Contemporary Queer and Feminist Writing
(Panel)William Brubacher (Université de Montréal)
Katrina Kaustinen (University of Montréal)
Considering recent literary and critical trends, this panel aims to provide a space for scholarship on the evolving role of feminist and queer writing in relation to contemporary political and social issues. In a context where decades of political gains by queer and feminist activists have been accompanied by constant backlash from various conservative political groups, it seems increasingly pressing to emphasize intersections between queer and feminist modes of thinking about identity, sex, sexuality, and binary understandings of gender. From the formative intersectional work of the periodical Tessera and Sto:lo writer Lee Maracle’s ground-breaking I am Woman, to the contemporary Nishnaabeg perspectives on Indigenous queerness of Leanne Betasamosake Simpson and Cree writer Billy Ray Belcourt’s poetic work on queer and Indigenous bodies, questions of futurity, agency, aesthetics, and solidarity have animated a wide range of queer and feminist writing within and across cultural and national borders in North America. This panel encourages reflections on how queer thinking informs the work of feminist writers, and, conversely, how feminism informs queer epistemologies. We are especially interested in examining how feminist and queer writers position themselves in relation to their predecessors and contemporaries through interdisciplinary, intersectional, and intertextual approaches. For instance, we aim to trace how previously silenced writers exert resilience through their resistance to erasure despite ongoing and persistent threats to their sexual and political agency.

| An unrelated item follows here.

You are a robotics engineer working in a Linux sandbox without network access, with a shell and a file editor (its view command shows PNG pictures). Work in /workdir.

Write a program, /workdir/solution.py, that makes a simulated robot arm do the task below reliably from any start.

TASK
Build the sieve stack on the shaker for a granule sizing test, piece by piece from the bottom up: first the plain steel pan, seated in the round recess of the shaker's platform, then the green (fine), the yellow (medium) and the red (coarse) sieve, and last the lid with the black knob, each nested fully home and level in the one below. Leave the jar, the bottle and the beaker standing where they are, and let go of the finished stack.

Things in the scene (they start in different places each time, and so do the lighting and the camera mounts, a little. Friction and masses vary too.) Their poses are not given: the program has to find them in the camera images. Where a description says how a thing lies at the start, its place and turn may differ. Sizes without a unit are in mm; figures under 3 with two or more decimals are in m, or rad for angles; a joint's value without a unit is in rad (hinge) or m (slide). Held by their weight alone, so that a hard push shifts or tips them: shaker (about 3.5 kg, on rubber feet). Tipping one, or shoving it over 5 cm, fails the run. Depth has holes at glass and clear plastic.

This panel welcomes scholars working on such questions as: How can the works of feminist or queer writers navigate backlash and the rolling back of acquired rights? What solidarities exist across different literary and critical movements ? What specificities exist in feminist and/or queer approaches to textuality, spatiality, temporality, and affect? How do these approaches relate to issues of colonialism, nationalism, bodily autonomy, and gendered and racialized violence in North America?
This panel features reflections on contemporary queer and feminist writing, with a specific interest in solidarities, lineages, and affiliations across various political, physical, cultural, and textual borders. How do feminist and queer writers from different backgrounds position themselves and their writing practices in relation to their predecessors and contemporaries through interdisciplinary, intersectional, and intertextual approaches?